A large long-term human health study, based on data from the Dunedin Study found that signs of ageing were apparent from the age of 26.
The New Zealand study that has tracked more than 1,000 people born in 1972-73 in the same town from birth to the present.
Writing in the latest edition of the Proceedings of the National Academy of Sciences, the research team from the US, UK, Israel and New Zealand says that a panel of 18 biological measures can be combined to determine if people age faster or slower than their peers.
First author Dan Belsky, assistant professor of geriatrics in Duke University's Center for Aging, Durham, NC, USA, said because the ageing progress shows in human organs earlier than it does in eyes, joints and hair, the team measured the functions of kidneys, liver, lungs, metabolic and immune systems of the participants of the Dunedin Study.

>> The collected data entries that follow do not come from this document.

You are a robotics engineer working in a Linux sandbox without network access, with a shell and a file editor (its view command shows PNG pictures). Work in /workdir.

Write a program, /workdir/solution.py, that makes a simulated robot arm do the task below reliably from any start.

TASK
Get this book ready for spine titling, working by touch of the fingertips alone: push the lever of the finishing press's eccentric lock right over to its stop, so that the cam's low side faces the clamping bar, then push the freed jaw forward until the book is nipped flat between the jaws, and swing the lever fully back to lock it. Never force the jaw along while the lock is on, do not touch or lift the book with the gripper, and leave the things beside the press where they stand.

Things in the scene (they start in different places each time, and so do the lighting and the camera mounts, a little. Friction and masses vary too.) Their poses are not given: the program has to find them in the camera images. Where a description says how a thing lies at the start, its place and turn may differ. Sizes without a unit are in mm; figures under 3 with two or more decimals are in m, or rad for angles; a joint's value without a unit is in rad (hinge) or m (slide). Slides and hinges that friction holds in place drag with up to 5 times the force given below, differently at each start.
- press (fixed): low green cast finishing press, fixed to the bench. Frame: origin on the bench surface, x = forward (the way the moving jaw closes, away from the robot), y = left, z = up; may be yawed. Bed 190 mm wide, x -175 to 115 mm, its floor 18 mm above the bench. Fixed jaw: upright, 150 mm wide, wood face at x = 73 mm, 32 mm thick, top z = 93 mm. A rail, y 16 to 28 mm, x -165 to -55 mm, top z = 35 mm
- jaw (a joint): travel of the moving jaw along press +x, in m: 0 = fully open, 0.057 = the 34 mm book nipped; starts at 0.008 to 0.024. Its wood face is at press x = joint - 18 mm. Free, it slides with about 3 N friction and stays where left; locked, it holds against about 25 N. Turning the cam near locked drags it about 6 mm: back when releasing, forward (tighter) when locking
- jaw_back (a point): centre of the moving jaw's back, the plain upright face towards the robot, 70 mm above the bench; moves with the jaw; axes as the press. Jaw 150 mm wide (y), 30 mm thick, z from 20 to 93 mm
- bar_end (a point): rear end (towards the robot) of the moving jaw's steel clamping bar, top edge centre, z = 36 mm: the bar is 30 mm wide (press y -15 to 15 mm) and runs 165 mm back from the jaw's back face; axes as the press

They also measured HDL cholesterol, cardiorespiratory fitness, lung function and the length of the telomeres, which are protective caps at the end of chromosomes that shorten with age, dental health and the condition of the tiny blood vessels at the back of the eyes.
Based on a subset of these biomarkers, the research team set a biological age for each participant, which ranged from under 30 to nearly 60 in the 38-year-olds.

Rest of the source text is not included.